House demolition is an effective deterrent, it should not be undermined.

The Supreme Court’s recent decision exemplified the Talmudic mandate that those who are merciful to the cruel will end up being cruel to the merciful.

Members of Im Tirzu protest outside the house of Supreme Court Justice Menny Mazuz, against the decision not to destroy the house of a Palestinian terrorist. (photo credit: OLIVIER FITOUSSI/FLASH90)

Israel’s High Court of Justice, our Supreme Court, has accomplished the seemingly impossible: It has managed to get Bibi Netanyahu and Benny Gantz to agree on something.
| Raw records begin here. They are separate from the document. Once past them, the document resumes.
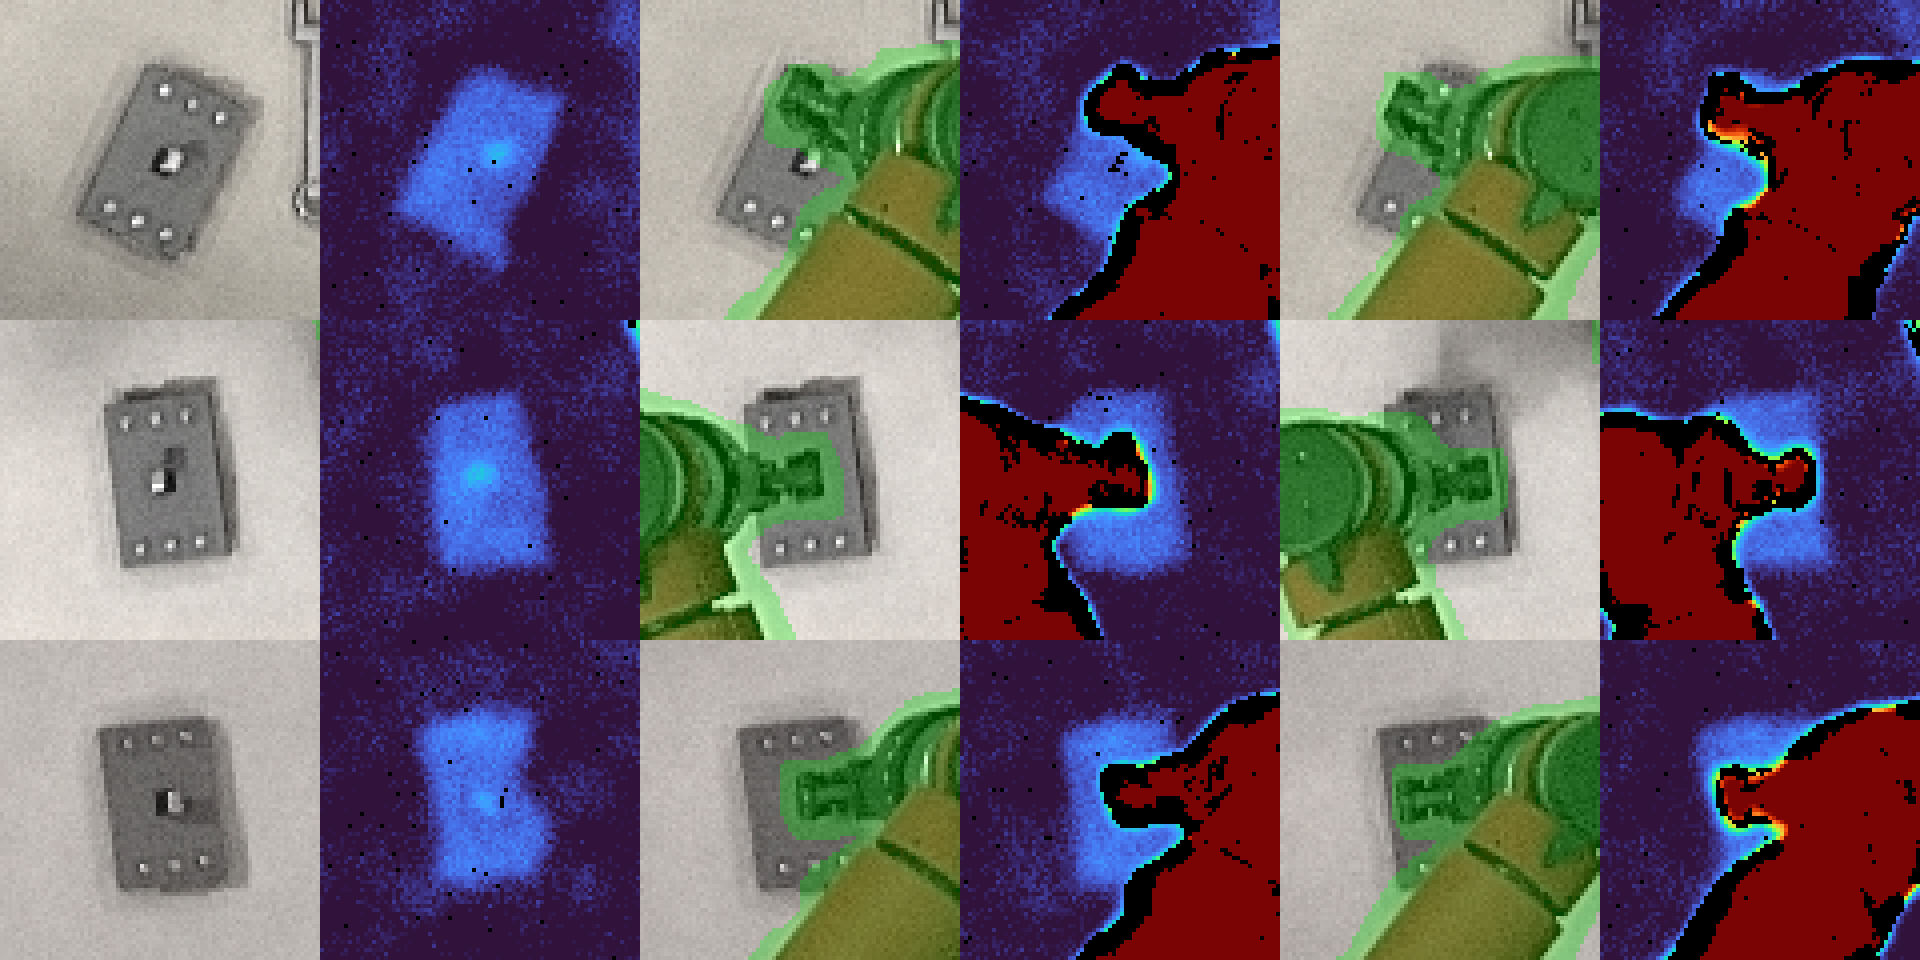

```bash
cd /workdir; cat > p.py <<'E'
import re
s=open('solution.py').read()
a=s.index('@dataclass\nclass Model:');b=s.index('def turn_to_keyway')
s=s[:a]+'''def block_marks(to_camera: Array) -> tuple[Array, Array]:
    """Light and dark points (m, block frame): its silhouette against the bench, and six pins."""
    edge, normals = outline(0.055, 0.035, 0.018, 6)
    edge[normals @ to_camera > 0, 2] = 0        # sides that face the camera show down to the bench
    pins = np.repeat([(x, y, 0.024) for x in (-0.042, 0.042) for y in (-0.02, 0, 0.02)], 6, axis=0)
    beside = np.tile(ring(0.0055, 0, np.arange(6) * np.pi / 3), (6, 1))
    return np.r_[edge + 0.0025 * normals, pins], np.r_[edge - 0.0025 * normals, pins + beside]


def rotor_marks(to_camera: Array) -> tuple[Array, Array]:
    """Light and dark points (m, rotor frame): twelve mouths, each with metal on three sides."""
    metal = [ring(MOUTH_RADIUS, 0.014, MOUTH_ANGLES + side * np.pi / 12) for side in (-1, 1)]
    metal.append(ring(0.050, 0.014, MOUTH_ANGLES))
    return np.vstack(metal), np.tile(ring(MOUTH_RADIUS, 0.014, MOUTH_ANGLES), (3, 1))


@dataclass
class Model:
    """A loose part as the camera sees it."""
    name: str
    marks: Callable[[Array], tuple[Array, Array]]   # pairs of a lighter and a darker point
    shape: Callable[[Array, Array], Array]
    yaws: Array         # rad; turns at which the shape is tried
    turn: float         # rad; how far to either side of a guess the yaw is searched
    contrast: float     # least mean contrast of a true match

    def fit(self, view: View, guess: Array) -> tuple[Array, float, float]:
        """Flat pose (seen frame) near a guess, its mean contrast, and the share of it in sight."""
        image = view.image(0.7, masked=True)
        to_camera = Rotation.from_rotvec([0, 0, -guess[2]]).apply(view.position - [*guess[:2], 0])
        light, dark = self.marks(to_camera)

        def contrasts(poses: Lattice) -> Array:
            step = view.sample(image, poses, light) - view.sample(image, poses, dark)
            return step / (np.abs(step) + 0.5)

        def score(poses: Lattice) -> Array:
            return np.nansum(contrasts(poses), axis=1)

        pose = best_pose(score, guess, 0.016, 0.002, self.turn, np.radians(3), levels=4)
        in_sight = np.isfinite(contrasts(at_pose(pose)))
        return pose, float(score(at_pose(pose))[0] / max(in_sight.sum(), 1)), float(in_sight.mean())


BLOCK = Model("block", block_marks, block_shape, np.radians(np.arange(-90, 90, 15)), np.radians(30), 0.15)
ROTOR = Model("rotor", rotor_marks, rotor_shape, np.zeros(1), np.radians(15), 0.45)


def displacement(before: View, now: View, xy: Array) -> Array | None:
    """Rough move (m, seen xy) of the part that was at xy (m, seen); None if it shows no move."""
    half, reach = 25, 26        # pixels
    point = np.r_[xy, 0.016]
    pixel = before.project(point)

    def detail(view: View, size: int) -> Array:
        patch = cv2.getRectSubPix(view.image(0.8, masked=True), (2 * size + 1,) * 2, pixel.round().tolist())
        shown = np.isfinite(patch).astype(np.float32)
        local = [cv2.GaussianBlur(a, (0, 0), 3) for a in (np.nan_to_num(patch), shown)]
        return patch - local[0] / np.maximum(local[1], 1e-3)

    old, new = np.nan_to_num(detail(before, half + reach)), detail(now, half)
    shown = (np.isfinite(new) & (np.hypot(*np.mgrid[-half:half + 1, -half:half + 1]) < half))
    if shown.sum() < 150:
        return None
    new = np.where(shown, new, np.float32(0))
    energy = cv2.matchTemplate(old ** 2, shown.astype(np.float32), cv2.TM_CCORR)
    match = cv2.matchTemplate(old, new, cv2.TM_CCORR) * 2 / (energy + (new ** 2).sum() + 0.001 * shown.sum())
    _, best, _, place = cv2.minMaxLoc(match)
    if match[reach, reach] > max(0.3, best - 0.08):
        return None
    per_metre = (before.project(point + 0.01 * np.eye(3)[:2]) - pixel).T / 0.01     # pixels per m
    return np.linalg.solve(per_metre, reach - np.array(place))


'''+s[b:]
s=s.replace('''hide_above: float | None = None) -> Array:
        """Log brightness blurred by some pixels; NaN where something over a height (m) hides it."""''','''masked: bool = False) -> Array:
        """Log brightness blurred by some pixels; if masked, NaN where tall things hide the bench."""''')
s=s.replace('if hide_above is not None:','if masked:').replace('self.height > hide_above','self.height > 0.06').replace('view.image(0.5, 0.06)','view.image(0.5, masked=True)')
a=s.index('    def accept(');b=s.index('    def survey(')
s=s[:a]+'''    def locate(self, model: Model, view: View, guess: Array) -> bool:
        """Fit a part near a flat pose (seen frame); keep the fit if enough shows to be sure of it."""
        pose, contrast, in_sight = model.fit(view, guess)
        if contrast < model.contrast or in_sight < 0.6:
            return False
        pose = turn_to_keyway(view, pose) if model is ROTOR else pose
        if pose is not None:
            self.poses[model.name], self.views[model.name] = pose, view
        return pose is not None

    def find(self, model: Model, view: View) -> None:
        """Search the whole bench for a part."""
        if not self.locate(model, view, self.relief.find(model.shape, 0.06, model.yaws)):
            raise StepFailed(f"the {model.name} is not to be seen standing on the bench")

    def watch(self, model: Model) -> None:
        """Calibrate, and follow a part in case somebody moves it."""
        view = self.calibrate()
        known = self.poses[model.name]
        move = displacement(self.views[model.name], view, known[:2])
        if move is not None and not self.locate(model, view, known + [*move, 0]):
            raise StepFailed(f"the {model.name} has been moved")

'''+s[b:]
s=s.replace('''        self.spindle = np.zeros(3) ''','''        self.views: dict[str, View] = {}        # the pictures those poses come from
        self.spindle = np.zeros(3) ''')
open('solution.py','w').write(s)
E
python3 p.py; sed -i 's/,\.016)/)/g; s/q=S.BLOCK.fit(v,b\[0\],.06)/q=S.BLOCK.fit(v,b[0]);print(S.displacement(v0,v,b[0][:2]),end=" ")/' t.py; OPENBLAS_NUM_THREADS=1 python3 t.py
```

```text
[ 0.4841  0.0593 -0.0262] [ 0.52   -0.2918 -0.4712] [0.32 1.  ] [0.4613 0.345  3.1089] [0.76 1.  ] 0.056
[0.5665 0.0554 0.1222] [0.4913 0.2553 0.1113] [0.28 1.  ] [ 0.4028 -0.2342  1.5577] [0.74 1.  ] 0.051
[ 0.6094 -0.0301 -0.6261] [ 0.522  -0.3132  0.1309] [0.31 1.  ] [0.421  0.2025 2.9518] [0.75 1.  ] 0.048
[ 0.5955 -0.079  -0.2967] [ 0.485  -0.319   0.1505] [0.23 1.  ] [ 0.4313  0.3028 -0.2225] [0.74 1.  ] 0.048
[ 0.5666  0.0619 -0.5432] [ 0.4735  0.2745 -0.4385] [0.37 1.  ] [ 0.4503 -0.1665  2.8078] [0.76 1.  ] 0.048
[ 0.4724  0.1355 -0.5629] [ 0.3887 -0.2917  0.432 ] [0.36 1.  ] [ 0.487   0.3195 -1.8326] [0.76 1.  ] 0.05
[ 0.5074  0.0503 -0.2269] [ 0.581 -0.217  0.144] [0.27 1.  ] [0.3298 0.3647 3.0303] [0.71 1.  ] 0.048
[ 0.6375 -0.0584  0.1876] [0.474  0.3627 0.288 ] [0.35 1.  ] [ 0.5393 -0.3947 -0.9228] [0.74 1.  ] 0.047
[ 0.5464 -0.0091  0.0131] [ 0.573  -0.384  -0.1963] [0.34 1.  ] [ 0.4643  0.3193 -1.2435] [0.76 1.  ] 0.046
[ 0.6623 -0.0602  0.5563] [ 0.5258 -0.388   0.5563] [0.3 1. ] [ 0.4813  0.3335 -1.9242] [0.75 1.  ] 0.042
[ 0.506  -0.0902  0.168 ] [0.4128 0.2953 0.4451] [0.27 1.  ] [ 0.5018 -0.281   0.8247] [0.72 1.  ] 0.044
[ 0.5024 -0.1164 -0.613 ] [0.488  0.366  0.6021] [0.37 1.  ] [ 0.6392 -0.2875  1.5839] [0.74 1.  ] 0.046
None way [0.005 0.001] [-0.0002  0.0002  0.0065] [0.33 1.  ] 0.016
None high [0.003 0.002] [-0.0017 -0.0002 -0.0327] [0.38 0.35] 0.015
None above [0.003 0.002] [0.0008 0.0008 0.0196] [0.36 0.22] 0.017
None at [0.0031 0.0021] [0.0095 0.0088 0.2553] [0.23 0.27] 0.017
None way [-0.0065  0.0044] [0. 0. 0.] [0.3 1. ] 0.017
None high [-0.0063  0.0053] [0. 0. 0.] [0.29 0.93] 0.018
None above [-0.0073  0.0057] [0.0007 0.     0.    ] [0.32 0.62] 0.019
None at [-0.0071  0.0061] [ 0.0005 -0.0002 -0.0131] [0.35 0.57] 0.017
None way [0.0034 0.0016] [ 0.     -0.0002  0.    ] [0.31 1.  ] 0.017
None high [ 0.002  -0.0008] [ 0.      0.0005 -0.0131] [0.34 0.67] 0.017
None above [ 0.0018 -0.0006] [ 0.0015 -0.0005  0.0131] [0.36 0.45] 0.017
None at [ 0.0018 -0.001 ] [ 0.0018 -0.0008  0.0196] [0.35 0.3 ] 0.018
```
In a decision that only adds fuel to the growing accusations of the Supreme Court as an oligarchic, anti-democratic, overreaching and increasingly arbitrary body, a split three-justice panel ruled that the planned demolition of the Jenin area residence of the murderer of IDF soldier Amit Ben-Yigal could not proceed as planned.

The court reasoned that the murderer, Nizmi Abu Bakar, had already been captured. Therefore, any actions regarding the destruction of his residence would primarily impact his wife and eight children.

The justices said that sealing the room that Bakar slept in would have been acceptable, but that destruction, even just the part of a larger building that was his personal residence, would be a form of misplaced punishment, since presumably his family was not part of the plan to kill Ben-Yigal.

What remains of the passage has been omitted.